Saya memberikan contoh konkret. Bagaimana hak atas lingkungan yang bersih, yang seharusnya menjadi hak asasi manusia, seringkali tergerus oleh izin Analisis Mengenai Dampak Lingkungan (AMDAL) yang ‘diatur’? Bagaimana hak atas pekerjaan yang layak, dalam praktiknya, bisa direduksi menjadi upah minimum yang tak manusiawi? Semua ini adalah arena pertarungan di mana hak-hak dipertanyakan dan dibentuk.

Diskusi kemudian memanas. Seorang peserta dari Kabupaten Lebong mengangkat tangan. “Jadi, menurut Shapiro, hak itu tidak punya substansi intrinsik? Kalau begitu, apa gunanya kita memperjuangkan hak-hak dasar?”

Pertanyaan yang bagus. Saya menjelaskan bahwa Shapiro tidak menafikan pentingnya hak-hak fundamental. Justru sebaliknya, ia ingin kita memahami bahwa hak-hak tersebut tidak akan terwujud hanya dengan mendeklarasikannya. Mereka harus diperjuangkan secara gigih, didukung oleh mobilisasi sosial, dan ditegakkan melalui institusi yang akuntabel.

“Intinya,” saya menyimpulkan, “Shapiro memaksa kita untuk menjadi pragmatis. Hak bukan tentang apa yang idealnya harus ada, melainkan tentang apa yang bisa dicapai dan dipertahankan dalam lanskap kekuasaan yang ada. Tugas kita kemudian adalah memahami dinamika ini, mencari celah, dan memperkuat posisi mereka yang terpinggirkan agar klaim hak-hak mereka dapat diakui dan ditegakkan.”

Pelatihan berlanjut dengan sesi kelompok dan studi kasus, di mana peserta mencoba menerapkan lensa Shapiro pada persoalan hukum yang mereka hadapi. Saya melihat percikan di mata mereka, pemahaman yang lebih dalam, keberanian untuk mempertanyakan, dan strategi baru untuk perjuangan keadilan.
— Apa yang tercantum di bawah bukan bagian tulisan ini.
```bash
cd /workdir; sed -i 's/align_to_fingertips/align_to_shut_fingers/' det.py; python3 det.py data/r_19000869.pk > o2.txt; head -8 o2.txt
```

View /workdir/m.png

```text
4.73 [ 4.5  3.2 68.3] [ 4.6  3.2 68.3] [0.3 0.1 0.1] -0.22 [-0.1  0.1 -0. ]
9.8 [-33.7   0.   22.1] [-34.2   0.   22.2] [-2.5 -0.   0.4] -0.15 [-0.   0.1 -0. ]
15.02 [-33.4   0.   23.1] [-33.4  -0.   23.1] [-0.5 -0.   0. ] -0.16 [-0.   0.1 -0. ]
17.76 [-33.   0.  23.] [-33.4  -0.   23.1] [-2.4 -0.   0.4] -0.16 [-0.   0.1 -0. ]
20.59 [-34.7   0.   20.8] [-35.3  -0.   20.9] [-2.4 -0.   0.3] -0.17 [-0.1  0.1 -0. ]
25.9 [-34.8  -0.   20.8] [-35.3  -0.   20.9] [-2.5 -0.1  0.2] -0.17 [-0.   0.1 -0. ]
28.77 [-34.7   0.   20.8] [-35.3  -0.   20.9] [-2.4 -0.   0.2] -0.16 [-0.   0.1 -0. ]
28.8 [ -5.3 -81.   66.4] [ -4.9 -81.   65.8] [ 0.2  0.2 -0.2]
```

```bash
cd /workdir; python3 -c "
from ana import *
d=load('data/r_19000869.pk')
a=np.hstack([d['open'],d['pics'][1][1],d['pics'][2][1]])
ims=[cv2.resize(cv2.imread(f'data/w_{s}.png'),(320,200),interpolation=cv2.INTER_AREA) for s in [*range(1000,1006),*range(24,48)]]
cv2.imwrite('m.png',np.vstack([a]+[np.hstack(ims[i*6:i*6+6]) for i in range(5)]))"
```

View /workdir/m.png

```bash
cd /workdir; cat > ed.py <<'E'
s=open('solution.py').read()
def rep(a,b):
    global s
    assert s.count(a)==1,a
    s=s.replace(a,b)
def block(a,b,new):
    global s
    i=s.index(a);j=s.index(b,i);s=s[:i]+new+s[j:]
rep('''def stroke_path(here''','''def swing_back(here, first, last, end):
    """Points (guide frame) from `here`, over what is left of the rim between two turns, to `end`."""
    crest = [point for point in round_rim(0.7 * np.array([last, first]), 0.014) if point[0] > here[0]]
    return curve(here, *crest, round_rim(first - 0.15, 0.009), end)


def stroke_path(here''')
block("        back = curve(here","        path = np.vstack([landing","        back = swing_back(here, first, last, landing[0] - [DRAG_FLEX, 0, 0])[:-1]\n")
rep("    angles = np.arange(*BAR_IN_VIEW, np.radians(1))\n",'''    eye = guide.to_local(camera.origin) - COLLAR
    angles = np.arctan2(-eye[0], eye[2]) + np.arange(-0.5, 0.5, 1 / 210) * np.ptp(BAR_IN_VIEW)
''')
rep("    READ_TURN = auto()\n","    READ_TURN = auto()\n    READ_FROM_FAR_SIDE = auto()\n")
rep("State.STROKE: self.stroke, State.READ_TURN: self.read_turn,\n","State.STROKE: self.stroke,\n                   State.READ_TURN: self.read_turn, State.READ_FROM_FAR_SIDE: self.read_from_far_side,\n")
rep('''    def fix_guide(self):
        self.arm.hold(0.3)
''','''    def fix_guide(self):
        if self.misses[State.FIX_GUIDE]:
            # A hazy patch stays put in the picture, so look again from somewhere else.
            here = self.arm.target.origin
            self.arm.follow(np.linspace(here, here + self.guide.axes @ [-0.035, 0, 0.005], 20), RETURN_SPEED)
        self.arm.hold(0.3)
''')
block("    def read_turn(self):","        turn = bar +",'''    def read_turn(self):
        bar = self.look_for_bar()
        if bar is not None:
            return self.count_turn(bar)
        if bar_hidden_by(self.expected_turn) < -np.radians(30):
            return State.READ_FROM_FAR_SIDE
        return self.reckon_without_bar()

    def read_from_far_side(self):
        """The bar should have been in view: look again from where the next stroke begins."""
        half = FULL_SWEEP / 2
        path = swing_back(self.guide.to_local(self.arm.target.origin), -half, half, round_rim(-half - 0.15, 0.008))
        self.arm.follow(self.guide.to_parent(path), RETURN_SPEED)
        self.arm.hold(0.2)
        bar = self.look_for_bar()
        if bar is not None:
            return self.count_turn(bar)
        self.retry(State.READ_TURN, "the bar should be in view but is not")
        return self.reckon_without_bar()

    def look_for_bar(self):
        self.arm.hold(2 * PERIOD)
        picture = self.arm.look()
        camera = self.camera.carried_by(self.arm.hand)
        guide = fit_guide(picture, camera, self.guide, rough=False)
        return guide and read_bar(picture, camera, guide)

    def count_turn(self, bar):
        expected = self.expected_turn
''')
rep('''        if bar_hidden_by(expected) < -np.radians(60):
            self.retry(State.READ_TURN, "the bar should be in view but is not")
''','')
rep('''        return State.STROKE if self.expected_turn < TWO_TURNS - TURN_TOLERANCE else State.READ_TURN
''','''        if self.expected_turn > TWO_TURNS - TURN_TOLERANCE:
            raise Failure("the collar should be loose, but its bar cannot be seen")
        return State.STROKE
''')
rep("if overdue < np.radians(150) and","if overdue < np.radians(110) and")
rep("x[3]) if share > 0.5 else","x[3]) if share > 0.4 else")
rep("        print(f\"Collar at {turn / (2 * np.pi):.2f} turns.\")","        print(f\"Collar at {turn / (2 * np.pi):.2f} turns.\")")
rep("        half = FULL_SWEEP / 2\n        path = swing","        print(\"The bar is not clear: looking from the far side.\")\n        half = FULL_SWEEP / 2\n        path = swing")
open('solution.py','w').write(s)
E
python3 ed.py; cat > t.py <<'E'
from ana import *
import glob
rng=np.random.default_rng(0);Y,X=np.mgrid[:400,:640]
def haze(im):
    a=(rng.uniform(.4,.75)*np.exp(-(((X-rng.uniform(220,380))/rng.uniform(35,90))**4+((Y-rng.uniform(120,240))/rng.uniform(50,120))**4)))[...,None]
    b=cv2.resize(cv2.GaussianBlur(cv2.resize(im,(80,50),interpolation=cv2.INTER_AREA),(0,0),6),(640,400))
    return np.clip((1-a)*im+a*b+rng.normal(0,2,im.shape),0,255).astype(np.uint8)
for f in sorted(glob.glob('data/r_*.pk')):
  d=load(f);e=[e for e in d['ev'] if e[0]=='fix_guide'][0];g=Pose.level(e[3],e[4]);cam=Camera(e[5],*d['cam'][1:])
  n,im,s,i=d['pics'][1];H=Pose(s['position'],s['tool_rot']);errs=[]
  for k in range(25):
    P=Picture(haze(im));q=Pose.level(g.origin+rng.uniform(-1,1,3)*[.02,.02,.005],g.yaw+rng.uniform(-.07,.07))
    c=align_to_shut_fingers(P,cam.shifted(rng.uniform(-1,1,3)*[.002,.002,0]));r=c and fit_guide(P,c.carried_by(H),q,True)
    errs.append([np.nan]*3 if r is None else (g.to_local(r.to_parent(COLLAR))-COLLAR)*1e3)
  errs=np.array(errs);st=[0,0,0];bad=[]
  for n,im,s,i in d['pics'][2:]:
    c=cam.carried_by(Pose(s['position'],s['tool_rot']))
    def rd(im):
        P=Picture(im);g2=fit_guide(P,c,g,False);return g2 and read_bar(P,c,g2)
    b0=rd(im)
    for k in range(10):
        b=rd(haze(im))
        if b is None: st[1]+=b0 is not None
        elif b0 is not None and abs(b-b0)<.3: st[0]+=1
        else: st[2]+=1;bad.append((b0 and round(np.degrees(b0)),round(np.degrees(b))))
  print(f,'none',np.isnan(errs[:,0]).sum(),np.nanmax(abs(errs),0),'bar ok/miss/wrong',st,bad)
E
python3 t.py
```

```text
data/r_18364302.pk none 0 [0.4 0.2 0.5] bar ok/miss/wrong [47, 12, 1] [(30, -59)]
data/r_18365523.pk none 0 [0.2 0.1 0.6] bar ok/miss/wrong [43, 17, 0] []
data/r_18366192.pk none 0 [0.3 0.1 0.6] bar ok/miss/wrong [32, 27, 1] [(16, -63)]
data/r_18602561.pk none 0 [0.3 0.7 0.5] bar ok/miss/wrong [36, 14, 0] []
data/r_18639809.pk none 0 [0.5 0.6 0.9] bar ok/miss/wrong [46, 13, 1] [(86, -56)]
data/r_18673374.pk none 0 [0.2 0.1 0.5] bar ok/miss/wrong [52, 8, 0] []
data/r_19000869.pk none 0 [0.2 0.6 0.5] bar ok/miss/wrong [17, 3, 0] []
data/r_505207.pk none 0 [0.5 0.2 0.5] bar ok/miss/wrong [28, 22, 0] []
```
Meninggalkan aula sore itu, saya merasa puas. Bukan hanya karena telah menyampaikan materi, tetapi karena telah menanamkan benih pemikiran kritis. Teori Ian Shapiro, yang saya bawakan, bukan hanya sekadar gagasan filosofis, melainkan sebuah peta jalan bagi para pejuang keadilan untuk menavigasi kompleksitas pertarungan hak di dunia nyata. Dan dalam pelatihan hukum kritis ini, saya menyaksikan para pejuang itu semakin mengasah senjata intelektual mereka.